Posted by: Ingineer66 | December 16, 2017 at 01:08 PM
Ingineer--It tickles me (in a gruesome sort of way, I guess) thinking of using the B-52 to provide close air support. As to the TU-95 being more antiquated than the B-52: I doubt that is true for the aircraft that are currently flying, although I don't really know. Wikipedia (not infallible) says that the TU-95 was in production until 1993, during which year HH retired. If that is true, some of the flying TU-95s may well be younger than the B-52s that are flying since B-52s went out of production in 1963. Of course, the B-52 has eight pure jet engines while the TU-95 is powered by four turbo-props. As to avionics updates: I know nothing about the TU-95 avionics suite. You would have to get my HH to tell you about the status of B-52 avionics; but, as I wrote above, he was PM on the OAS update - in the 1980s. Surely they've done something(s) more recently.
Posted by: Cop Car | December 16, 2017 at 02:37 PM
Lol. I was not thinking of the Bear and The Buff in a dog fight. And it is probably not close to reality. It just struck me as interesting that both nation’s strategic bomber fleets are based on planes that are older than the parents of the crews. I am confident that the US avionics are better than what the Russians have stolen from us. ;-)
Posted by: Ingineer66 | December 17, 2017 at 10:25 PM
Small World. The B52s Computers were Programmed in Jovial, for which I once wrote a Compiler. I evEn met Jules once when we both worked for CSC 😁
Posted by: Ole Phat stu | December 18, 2017 at 10:16 AM
Ingineer--Now that's another mental picture to tickle my fancy: Bear/BUFF dogfight!
Stu--You have met a lot of interesting people. Was that in the days of the Hound Dog GAM-77/AGM-28? On more reflection, the 77 was probably a bit before your time. I remember it, but I don't recall what (if anything) I did for/with/on it.
Posted by: Cop Car | December 20, 2017 at 09:53 AM
Well didn’t the B-52 did have a tail gunner when it first came out?
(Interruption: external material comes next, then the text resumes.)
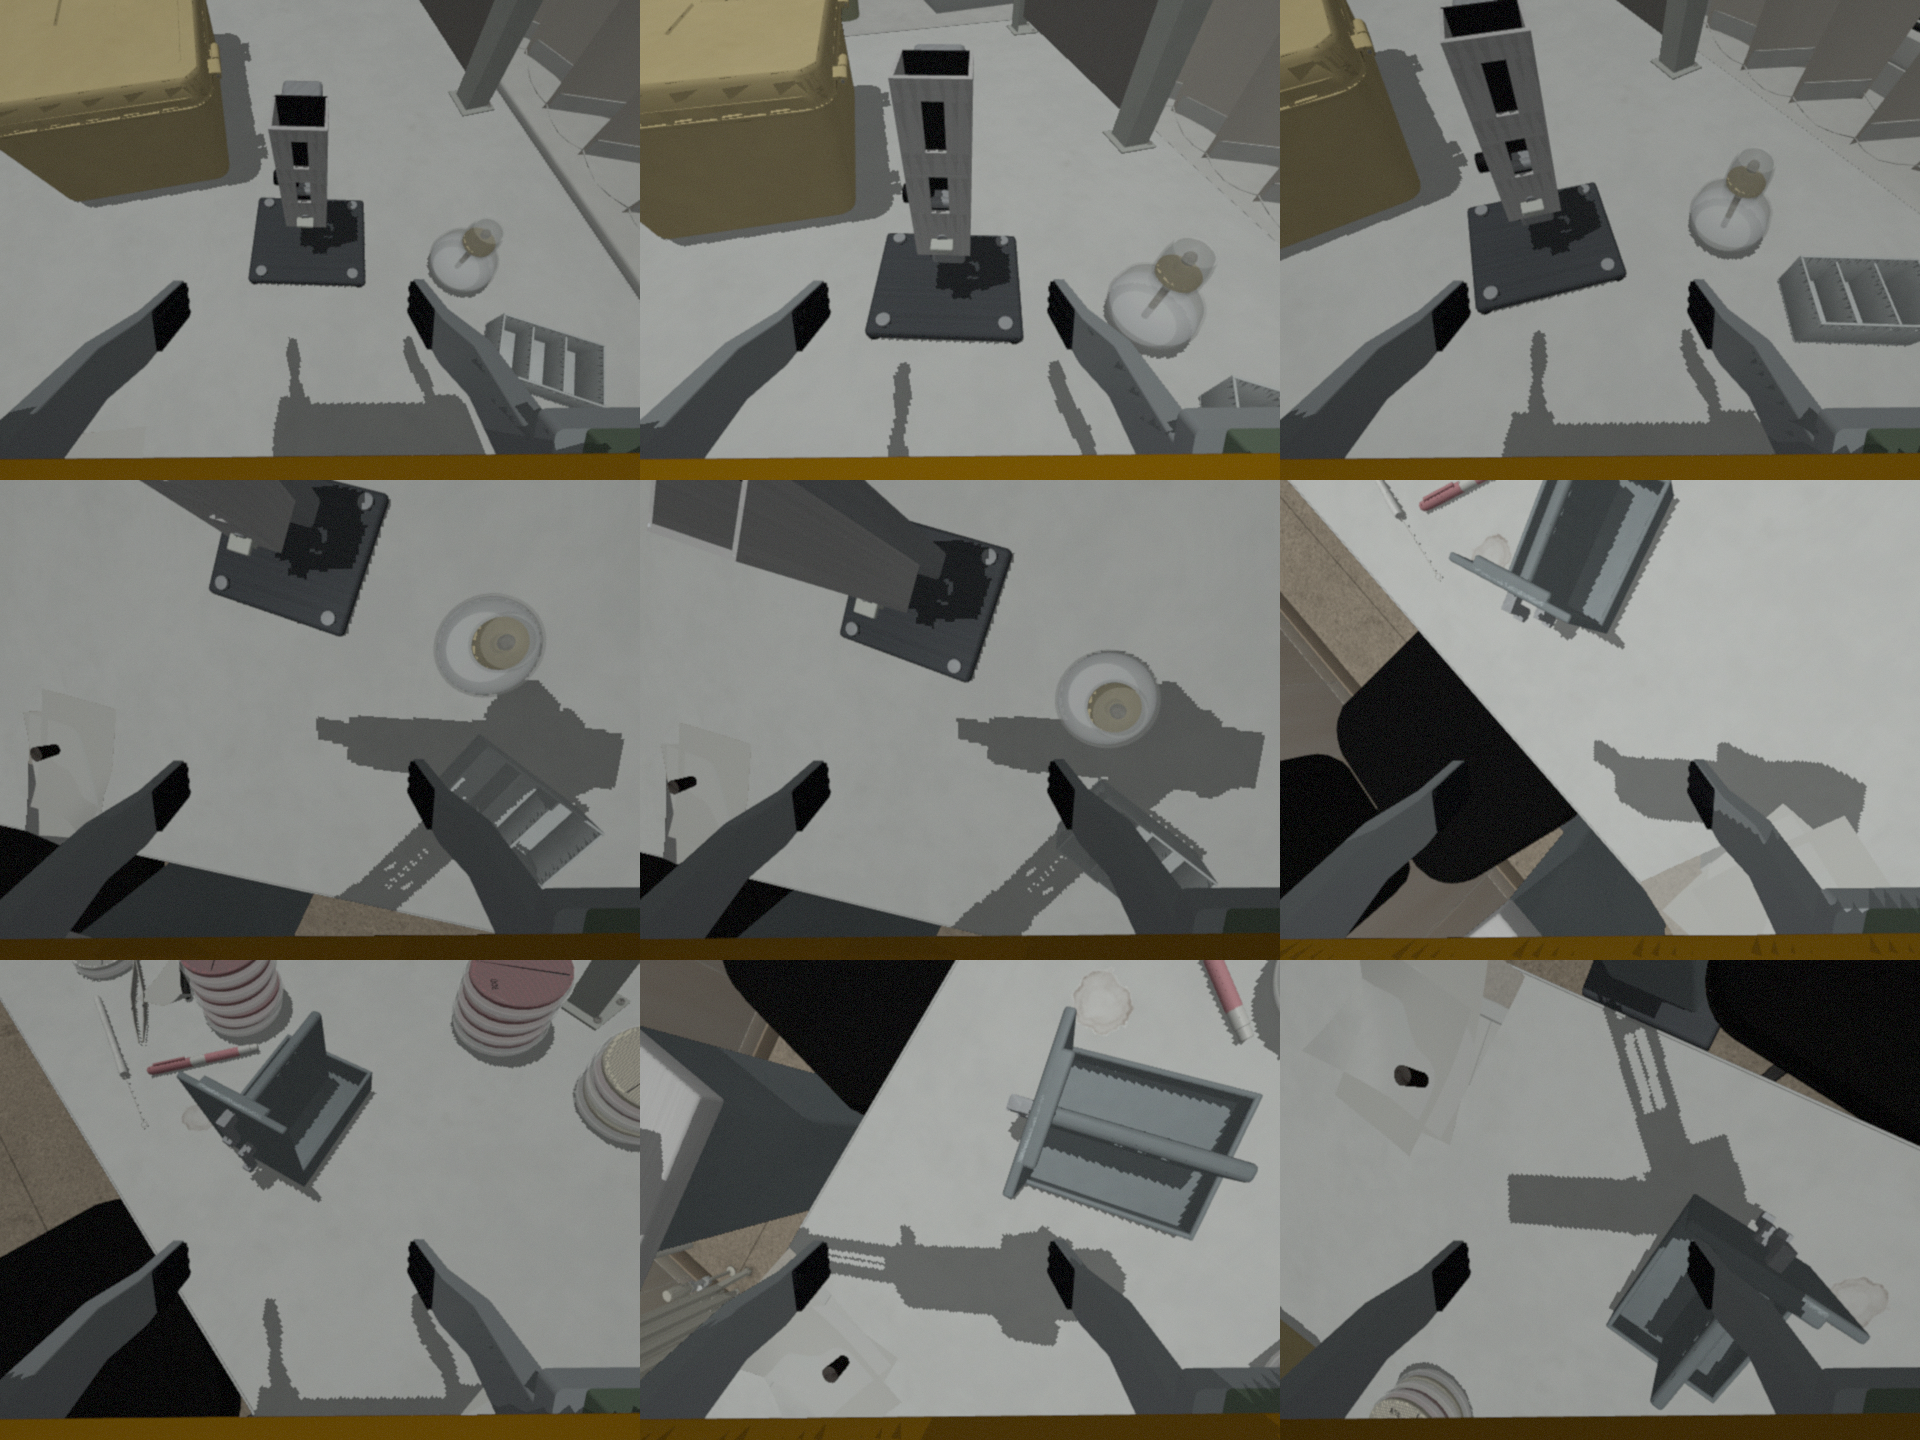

Sorry to keep your thread going but I am sitting in SMF on a delay after leaving my house at 1:00am to get here early because I was worried about parking on a holiday weekend. Parked closer than I normally do and there were other empty spaces. The captain or first officer is sick. We have a plane and flight attendants.
Posted by: Ingineer66 | December 22, 2017 at 07:22 AM
Ingineer--A plane and flight attendants don't fill the bill, do they? Yes, there was a tail gunner on most B-52s. "The retirement of Chief Master Sgt. Rob Wellbaum is notable since he was the last of the B-52 tail gunners in the Air Force. Most versions of the BUFF had four .50-caliber M3 machine guns – fast-firing versions of the historic Ma Deuce (1,000 rounds per minute, according to GlobalSecurity.org) that were also used on the F-86 Sabre. Two B-52 versions went with different armament options, the B-52B (twin 20mm cannon in some planes) and the B-52H (an M61 Vulcan)." from Decades-Ago
1) MSGT Wellbaum retired last May. Of course, it had been some years since he had served as tail gunner on a B-52.
2) The Vulcan gun had a really distinctive sound to it.